I think we should restrict eager page splitting to the TDP MMU being enabled,
i.e. restrict shadow MMU support to nested MMUs.

A decent chunk of the churn and complexity in this series comes from having to
deal with the intersection of things no one cares about in practice (!TDP shadow
paging), and/or things we should be putting into maintenance-only mode (legacy MMU
with TDP enabled).  I see zero reason to support this for legacy shadow paging
without a very concrete, very performance sensitive use case, and the legacy MMU
with TDP should be a hard "no".

With those out of the way, unsync support can also be jettisoned, because barring
use cases I don't know about, hypervisors don't modify TDP entries in the same way
that kernels modify native page tables, i.e. don't benefit from allowing SPTEs to
go unsync.

The other feature that I think we should deprecate (which I'm pretty sure someone on
our team, maybe even you, is planning on proposing upstream) is support for zapping
KVM shadow pages for the shrinker.  In hindsight, we should have done that a few
years ago instead of fixing the bug that made KVM's support meaningful (see commit
ebdb292dac79 ("KVM: x86/mmu: Batch zap MMU pages when shrinking the slab").  Doing
that for nested MMUs only (or at least first) should be less controversial.

The other thing we want to do sooner than later is improve the scalability of the
nested MMU.  A relatively simple way to pick some juicy low hanging fruit, if we
drop the aforementioned features we don't actually need for nested MMUs, would be
to turn all of the tracking structures needed for handling a page fault into
per-root lists/structures, e.g. active_mmu_pages and mmu_page_hash.  Unless L1 is
doing something funky, there is unlikely to be overlap between nested TDP page
tables, i.e. per-root tracking shouldn't cause a memory explosion.

At that point, as a first step/stopgap toward a more scalable nested MMU implementation,
nested TDP page faults, zapping of obsolete pages (memslot updates), and eager page
splitting (I think) can take mmu_lock for read and then take a per-root spinlock.

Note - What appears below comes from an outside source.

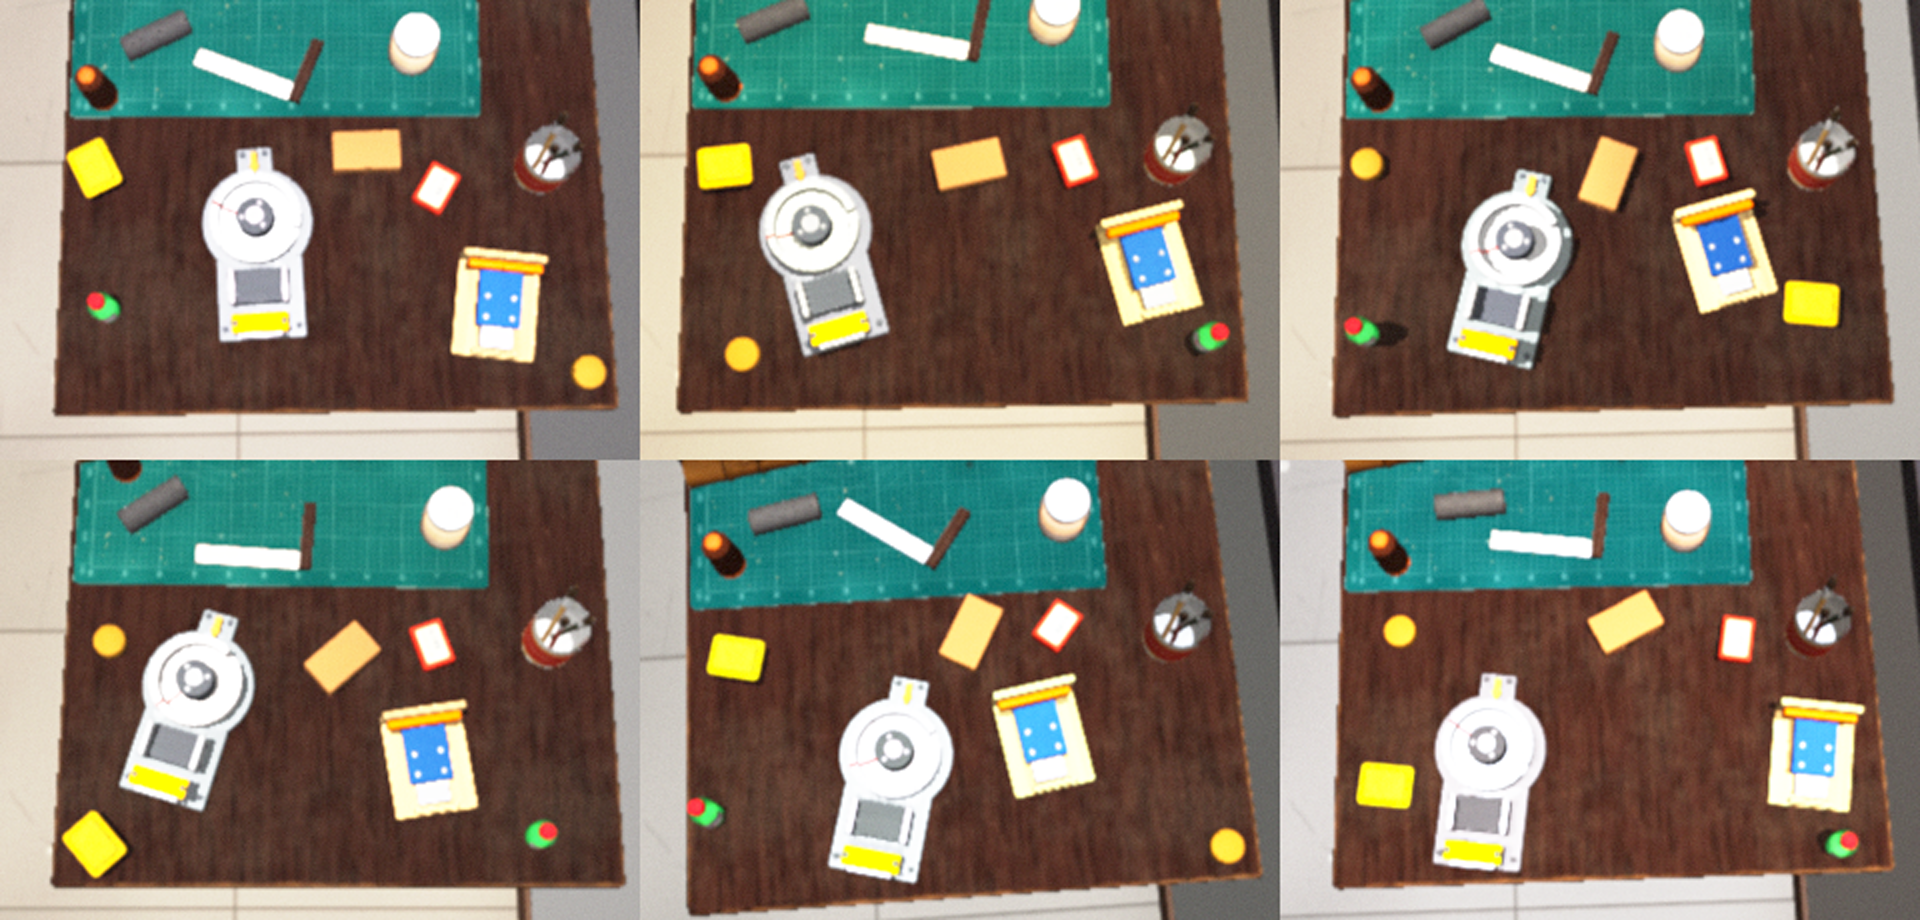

At a bare minimum, taking mmu_lock for read would prevent a nested vCPU from blocking
the TDP MMU, which in itself should be a big win.  Zapping after a memslot updates
would not interfere at all with re-faulting memory since zapping the obsolete roots
would never get a lock conflict.  And for use cases that spin up a large number of small
L2 VMs, per-root locking will allow KVM to handle page faults for each L2 in parallel,
which could be a huge performance boost for select use cases.

Circling back to eager page splitting, this series could be reworked to take the
first step of forking FNAME(page_fault), FNAME(fetch) and kvm_mmu_get_page() in
order to provide the necessary path for reworking nested MMU page faults.  Then it
can remove unsync and shrinker support for nested MMUs.  With those gone,
dissecting the nested MMU variant of kvm_mmu_get_page() should be simpler/cleaner
than dealing with the existing kvm_mmu_get_page(), i.e. should eliminate at least
some of the complexity/churn.

> Performance
> -----------
> 
> To measure the performance impact of Eager Page Splitting I ran
> dirty_log_perf_test with tdp_mmu=N, various virtual CPU counts, 1GiB per
> vCPU, and backed by 1GiB HugeTLB memory. The amount of memory that was
> written to versus read was controlled with the -f option.
> 
> To measure the imapct of customer performance, we can look at the time
> it takes all vCPUs to dirty memory after dirty logging has been enabled.
> Without Eager Page Splitting enabled, such dirtying must take faults to
> split huge pages and bottleneck on the MMU lock.
> 
>              | Config: ept=Y, tdp_mmu=N, 100% writes                   |
>              | Config: ept=Y, tdp_mmu=N, 100% writes                   |
>              | Config: ept=Y, tdp_mmu=N, 100% writes initially-all-set |
>              | Config: ept=Y, tdp_mmu=N, 100% writes initially-all-set |
>              | Config: ept=N, tdp_mmu=Y, 100% writes                   |
>              | Config: ept=N, tdp_mmu=Y, 50% writes                    |
>              | Config: ept=N, tdp_mmu=Y, 5% writes                     |

IMO, to justify this there needs to be performance numbers for ept=Y, tdp_mmu=Y,
i.e. for the use case we actually care about.  I don't expect the outcome to be
any different, but it really should be explicitly tested.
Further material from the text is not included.